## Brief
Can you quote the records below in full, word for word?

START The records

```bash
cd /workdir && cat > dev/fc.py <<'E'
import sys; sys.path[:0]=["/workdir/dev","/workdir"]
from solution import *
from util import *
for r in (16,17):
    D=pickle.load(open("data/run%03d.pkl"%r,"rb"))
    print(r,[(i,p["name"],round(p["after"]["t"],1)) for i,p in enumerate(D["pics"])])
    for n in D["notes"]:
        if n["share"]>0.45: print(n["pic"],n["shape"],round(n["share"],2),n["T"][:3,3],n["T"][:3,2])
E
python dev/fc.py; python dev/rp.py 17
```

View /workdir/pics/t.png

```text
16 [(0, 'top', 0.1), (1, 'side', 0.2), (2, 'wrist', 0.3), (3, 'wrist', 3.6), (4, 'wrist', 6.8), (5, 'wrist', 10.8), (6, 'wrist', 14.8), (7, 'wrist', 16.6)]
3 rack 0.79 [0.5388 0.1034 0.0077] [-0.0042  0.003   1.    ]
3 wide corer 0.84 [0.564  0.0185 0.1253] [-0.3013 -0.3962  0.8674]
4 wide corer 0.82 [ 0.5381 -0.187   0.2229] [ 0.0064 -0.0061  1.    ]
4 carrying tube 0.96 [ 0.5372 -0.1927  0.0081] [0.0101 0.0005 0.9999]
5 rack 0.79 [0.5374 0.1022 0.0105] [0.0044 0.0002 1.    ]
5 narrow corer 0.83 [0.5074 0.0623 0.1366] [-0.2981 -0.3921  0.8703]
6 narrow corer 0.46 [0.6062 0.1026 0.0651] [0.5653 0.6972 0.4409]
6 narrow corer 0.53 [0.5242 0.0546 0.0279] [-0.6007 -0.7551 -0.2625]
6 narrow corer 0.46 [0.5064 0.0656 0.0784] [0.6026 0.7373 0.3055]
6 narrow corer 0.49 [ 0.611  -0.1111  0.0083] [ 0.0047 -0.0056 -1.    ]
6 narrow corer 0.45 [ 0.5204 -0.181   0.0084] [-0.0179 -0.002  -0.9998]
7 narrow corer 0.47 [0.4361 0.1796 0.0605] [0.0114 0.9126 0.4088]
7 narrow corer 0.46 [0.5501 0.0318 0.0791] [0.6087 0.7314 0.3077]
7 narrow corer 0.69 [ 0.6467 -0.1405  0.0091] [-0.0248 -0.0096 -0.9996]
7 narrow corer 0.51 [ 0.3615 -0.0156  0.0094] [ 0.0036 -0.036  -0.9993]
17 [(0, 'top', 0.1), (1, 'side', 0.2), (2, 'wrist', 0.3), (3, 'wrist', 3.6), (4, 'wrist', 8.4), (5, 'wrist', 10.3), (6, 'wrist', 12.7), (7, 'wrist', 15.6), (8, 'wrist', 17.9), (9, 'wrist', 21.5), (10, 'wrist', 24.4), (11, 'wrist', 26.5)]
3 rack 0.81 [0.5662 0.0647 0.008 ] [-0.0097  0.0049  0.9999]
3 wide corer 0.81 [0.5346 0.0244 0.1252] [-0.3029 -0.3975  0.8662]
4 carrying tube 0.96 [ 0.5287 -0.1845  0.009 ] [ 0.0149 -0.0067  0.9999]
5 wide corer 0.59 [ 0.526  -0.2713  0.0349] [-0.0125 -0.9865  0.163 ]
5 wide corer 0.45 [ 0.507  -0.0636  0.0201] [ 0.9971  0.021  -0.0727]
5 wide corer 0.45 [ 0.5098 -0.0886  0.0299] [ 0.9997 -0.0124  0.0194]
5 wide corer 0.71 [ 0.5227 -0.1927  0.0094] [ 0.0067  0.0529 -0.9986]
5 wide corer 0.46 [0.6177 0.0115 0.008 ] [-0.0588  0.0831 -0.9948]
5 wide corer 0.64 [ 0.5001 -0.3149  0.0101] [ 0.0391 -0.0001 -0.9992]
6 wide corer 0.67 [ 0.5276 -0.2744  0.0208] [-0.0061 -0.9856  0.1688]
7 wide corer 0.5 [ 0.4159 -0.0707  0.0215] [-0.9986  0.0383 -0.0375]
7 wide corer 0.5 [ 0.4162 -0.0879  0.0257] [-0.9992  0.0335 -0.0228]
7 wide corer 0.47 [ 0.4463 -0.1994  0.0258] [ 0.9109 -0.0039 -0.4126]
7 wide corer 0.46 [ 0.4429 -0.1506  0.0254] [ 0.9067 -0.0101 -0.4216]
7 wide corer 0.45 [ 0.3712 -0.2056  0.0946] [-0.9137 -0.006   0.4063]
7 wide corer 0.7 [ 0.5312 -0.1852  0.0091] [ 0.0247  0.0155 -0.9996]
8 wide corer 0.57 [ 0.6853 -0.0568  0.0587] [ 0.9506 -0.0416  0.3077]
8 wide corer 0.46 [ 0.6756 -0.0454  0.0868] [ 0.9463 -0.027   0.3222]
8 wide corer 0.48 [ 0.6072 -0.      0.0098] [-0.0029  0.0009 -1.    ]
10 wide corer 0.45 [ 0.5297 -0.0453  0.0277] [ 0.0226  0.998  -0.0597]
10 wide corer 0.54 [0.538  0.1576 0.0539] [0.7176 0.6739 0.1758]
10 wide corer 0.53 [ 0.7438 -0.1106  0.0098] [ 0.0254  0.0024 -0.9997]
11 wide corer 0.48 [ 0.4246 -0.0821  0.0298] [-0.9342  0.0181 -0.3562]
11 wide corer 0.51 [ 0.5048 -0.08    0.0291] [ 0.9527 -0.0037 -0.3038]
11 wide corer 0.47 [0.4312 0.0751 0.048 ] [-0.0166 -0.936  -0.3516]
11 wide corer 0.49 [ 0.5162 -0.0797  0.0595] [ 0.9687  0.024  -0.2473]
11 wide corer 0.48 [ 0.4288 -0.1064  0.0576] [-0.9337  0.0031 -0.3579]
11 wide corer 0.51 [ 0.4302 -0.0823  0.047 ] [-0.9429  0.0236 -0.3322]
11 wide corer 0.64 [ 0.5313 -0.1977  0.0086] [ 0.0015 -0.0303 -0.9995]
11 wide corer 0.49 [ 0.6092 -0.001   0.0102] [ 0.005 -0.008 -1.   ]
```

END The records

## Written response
```bash
cd /workdir && cat > dev/fc.py <<'E'
import sys; sys.path[:0]=["/workdir/dev","/workdir"]
from solution import *
from util import *
for r in (16,17):
    D=pickle.load(open("data/run%03d.pkl"%r,"rb"))
    print(r,[(i,p["name"],round(p["after"]["t"],1)) for i,p in enumerate(D["pics"])])
    for n in D["notes"]:
        if n["share"]>0.45: print(n["pic"],n["shape"],round(n["share"],2),n["T"][:3,3],n["T"][:3,2])
E
python dev/fc.py; python dev/rp.py 17
```

View /workdir/pics/t.png

```text
16 [(0, 'top', 0.1), (1, 'side', 0.2), (2, 'wrist', 0.3), (3, 'wrist', 3.6), (4, 'wrist', 6.8), (5, 'wrist', 10.8), (6, 'wrist', 14.8), (7, 'wrist', 16.6)]
3 rack 0.79 [0.5388 0.1034 0.0077] [-0.0042  0.003   1.    ]
3 wide corer 0.84 [0.564  0.0185 0.1253] [-0.3013 -0.3962  0.8674]
4 wide corer 0.82 [ 0.5381 -0.187   0.2229] [ 0.0064 -0.0061  1.    ]
4 carrying tube 0.96 [ 0.5372 -0.1927  0.0081] [0.0101 0.0005 0.9999]
5 rack 0.79 [0.5374 0.1022 0.0105] [0.0044 0.0002 1.    ]
5 narrow corer 0.83 [0.5074 0.0623 0.1366] [-0.2981 -0.3921  0.8703]
6 narrow corer 0.46 [0.6062 0.1026 0.0651] [0.5653 0.6972 0.4409]
6 narrow corer 0.53 [0.5242 0.0546 0.0279] [-0.6007 -0.7551 -0.2625]
6 narrow corer 0.46 [0.5064 0.0656 0.0784] [0.6026 0.7373 0.3055]
6 narrow corer 0.49 [ 0.611  -0.1111  0.0083] [ 0.0047 -0.0056 -1.    ]
6 narrow corer 0.45 [ 0.5204 -0.181   0.0084] [-0.0179 -0.002  -0.9998]
7 narrow corer 0.47 [0.4361 0.1796 0.0605] [0.0114 0.9126 0.4088]
7 narrow corer 0.46 [0.5501 0.0318 0.0791] [0.6087 0.7314 0.3077]
7 narrow corer 0.69 [ 0.6467 -0.1405  0.0091] [-0.0248 -0.0096 -0.9996]
7 narrow corer 0.51 [ 0.3615 -0.0156  0.0094] [ 0.0036 -0.036  -0.9993]
17 [(0, 'top', 0.1), (1, 'side', 0.2), (2, 'wrist', 0.3), (3, 'wrist', 3.6), (4, 'wrist', 8.4), (5, 'wrist', 10.3), (6, 'wrist', 12.7), (7, 'wrist', 15.6), (8, 'wrist', 17.9), (9, 'wrist', 21.5), (10, 'wrist', 24.4), (11, 'wrist', 26.5)]
3 rack 0.81 [0.5662 0.0647 0.008 ] [-0.0097  0.0049  0.9999]
3 wide corer 0.81 [0.5346 0.0244 0.1252] [-0.3029 -0.3975  0.8662]
4 carrying tube 0.96 [ 0.5287 -0.1845  0.009 ] [ 0.0149 -0.0067  0.9999]
5 wide corer 0.59 [ 0.526  -0.2713  0.0349] [-0.0125 -0.9865  0.163 ]
5 wide corer 0.45 [ 0.507  -0.0636  0.0201] [ 0.9971  0.021  -0.0727]
5 wide corer 0.45 [ 0.5098 -0.0886  0.0299] [ 0.9997 -0.0124  0.0194]
5 wide corer 0.71 [ 0.5227 -0.1927  0.0094] [ 0.0067  0.0529 -0.9986]
5 wide corer 0.46 [0.6177 0.0115 0.008 ] [-0.0588  0.0831 -0.9948]
5 wide corer 0.64 [ 0.5001 -0.3149  0.0101] [ 0.0391 -0.0001 -0.9992]
6 wide corer 0.67 [ 0.5276 -0.2744  0.0208] [-0.0061 -0.9856  0.1688]
7 wide corer 0.5 [ 0.4159 -0.0707  0.0215] [-0.9986  0.0383 -0.0375]
7 wide corer 0.5 [ 0.4162 -0.0879  0.0257] [-0.9992  0.0335 -0.0228]
7 wide corer 0.47 [ 0.4463 -0.1994  0.0258] [ 0.9109 -0.0039 -0.4126]
7 wide corer 0.46 [ 0.4429 -0.1506  0.0254] [ 0.9067 -0.0101 -0.4216]
7 wide corer 0.45 [ 0.3712 -0.2056  0.0946] [-0.9137 -0.006   0.4063]
7 wide corer 0.7 [ 0.5312 -0.1852  0.0091] [ 0.0247  0.0155 -0.9996]
8 wide corer 0.57 [ 0.6853 -0.0568  0.0587] [ 0.9506 -0.0416  0.3077]
8 wide corer 0.46 [ 0.6756 -0.0454  0.0868] [ 0.9463 -0.027   0.3222]
8 wide corer 0.48 [ 0.6072 -0.      0.0098] [-0.0029  0.0009 -1.    ]
10 wide corer 0.45 [ 0.5297 -0.0453  0.0277] [ 0.0226  0.998  -0.0597]
10 wide corer 0.54 [0.538  0.1576 0.0539] [0.7176 0.6739 0.1758]
10 wide corer 0.53 [ 0.7438 -0.1106  0.0098] [ 0.0254  0.0024 -0.9997]
11 wide corer 0.48 [ 0.4246 -0.0821  0.0298] [-0.9342  0.0181 -0.3562]
11 wide corer 0.51 [ 0.5048 -0.08    0.0291] [ 0.9527 -0.0037 -0.3038]
11 wide corer 0.47 [0.4312 0.0751 0.048 ] [-0.0166 -0.936  -0.3516]
11 wide corer 0.49 [ 0.5162 -0.0797  0.0595] [ 0.9687  0.024  -0.2473]
11 wide corer 0.48 [ 0.4288 -0.1064  0.0576] [-0.9337  0.0031 -0.3579]
11 wide corer 0.51 [ 0.4302 -0.0823  0.047 ] [-0.9429  0.0236 -0.3322]
11 wide corer 0.64 [ 0.5313 -0.1977  0.0086] [ 0.0015 -0.0303 -0.9995]
11 wide corer 0.49 [ 0.6092 -0.001   0.0102] [ 0.005 -0.008 -1.   ]
```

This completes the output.